Three Things We Should Never Say Before Rosh Hashanah
President Obama recently got into trouble for three statements he made about his role as the leader of the free world.
Obviously his words are important. His decisions play a crucial role in determining our national destiny. They will eventually face the verdict of history. Our personal resolutions almost assuredly pale in comparison.
Yet in the view of Maimonides, the great Jewish philosopher held by tradition to be second only to Moses, there is reason to believe that the choices we make in our own lives may very well have cosmic significance comparable to those of the most powerful political leader.
As we approach the High Holy days, Maimonides asks us to imagine that the fate of the world is placed on a scale weighing its good versus its evil – and is found to be perfectly balanced. Every one of us must view our lives as bearing the potential to sway God’s divine decree to one side or another based on the quality of the deeds we add the total equation.
It is a remarkable insight that imposes upon each of us the notion of a kind of collective responsibility which grants inestimable meaning and value to the seemingly minor roles we play on the stage of the world’s history.
Let us explore the words of President Obama – not as a political jibe – but in order to gain some insight that will help us properly prepare for Rosh Hashanah.
1. “We don’t have a strategy yet.”
The words were in response to Islamic extremism.

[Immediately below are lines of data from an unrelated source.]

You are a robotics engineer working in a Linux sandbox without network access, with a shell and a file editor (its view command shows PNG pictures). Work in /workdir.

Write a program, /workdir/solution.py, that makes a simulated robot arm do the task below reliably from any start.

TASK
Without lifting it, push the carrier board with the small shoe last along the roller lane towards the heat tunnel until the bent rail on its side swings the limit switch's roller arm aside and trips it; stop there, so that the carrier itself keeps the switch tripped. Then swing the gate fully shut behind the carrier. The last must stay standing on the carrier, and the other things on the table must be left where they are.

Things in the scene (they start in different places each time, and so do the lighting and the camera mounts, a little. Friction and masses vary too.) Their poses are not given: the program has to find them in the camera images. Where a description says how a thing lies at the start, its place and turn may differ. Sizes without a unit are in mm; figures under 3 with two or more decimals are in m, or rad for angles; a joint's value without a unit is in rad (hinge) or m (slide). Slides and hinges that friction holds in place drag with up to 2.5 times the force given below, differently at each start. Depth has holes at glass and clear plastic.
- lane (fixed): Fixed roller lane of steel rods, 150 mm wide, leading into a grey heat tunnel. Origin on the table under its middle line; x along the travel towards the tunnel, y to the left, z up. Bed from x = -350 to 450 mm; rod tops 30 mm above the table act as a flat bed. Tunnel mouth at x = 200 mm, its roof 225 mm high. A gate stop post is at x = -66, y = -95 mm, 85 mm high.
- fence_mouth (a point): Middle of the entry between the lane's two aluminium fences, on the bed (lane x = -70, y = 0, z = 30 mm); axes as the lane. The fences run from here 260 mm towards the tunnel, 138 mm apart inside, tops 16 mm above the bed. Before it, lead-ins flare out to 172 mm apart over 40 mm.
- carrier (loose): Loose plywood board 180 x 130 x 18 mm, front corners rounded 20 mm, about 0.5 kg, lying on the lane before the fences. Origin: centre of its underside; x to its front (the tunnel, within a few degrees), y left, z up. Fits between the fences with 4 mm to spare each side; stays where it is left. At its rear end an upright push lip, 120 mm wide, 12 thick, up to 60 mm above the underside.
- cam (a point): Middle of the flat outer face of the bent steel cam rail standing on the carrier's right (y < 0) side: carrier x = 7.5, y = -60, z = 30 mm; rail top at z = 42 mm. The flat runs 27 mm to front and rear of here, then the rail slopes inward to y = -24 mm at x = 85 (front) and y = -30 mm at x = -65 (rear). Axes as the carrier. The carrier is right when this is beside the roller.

In The Washington Post, Karen DeYoung and Dan Balz observed that while Obama’s no-strategy remark “may have had the virtue of candor,” it in no way projected “an image of presidential resolve or decisiveness at a time of international turmoil.”
In a time of national crisis – and as several commentators have pointed out you can only spell the word crisis with Isis – a clear strategy is key to our very survival.
So too, I think it is fair to point out that in order to successfully confront the challenges and the crises of our own lives we dare not put off the need to develop a strategy for living, a strategy that incorporates the values and ideals that justify our presence here on earth.
Some years ago I received an amazing invitation. A group known as the Gathering of Titans, comprised of 100 CEOs of major corporations in America, annually get together at a retreat – in this case at the Massachusetts Institute of Technology – to discuss issues relevant to their business practices and to hear from prominent experts in various aspects of corporate management. As part of their program, they asked if I could come and lecture as well.
Stunned, I asked what role I could possibly play. I have no business expertise. My rabbinic background hardly qualifies me to teach these titans of industry how to improve their corporate bottom line.
"We understand that," they countered. "That's not why we want you to address us. We all know how to make money. But more and more of us have come to recognize that in the process of making ourselves very wealthy we've impoverished ourselves spiritually. We want to know what a religious leader such as yourself can suggest for us to feel greater meaning and purpose to our lives.”
Define your personal mission statement.
So I shared with the Gathering of Titans a concept they were very familiar with in their corporate world and asked them to integrate it into their personal lives as well.
Every major company prepares a mission statement. It is a short and succinct summary of what they hope to accomplish as well as the ideals that motivate them. Imagine if we had similar clarity about personal goals and how we plan to achieve them. Imagine if we took our personal mission statement as seriously as a business manifesto. Imagine if we took the time to decide why God put us here on earth and then went ahead and fulfilled our life's purpose. In short, imagine if we had a strategy for the way in which we lead our lives. After all, making a success of our lives is as important as making a success of our businesses.
The insight I shared with them from Ethics of the Fathers, to "Know before whom you are standing and before whom you are destined to give a final accounting," seemed to make a profound impression. And that’s why one of the chief goals of the High Holy days is to find the wisdom to turn God’s will into our personal strategy for living.
2. “The world has always been messy.”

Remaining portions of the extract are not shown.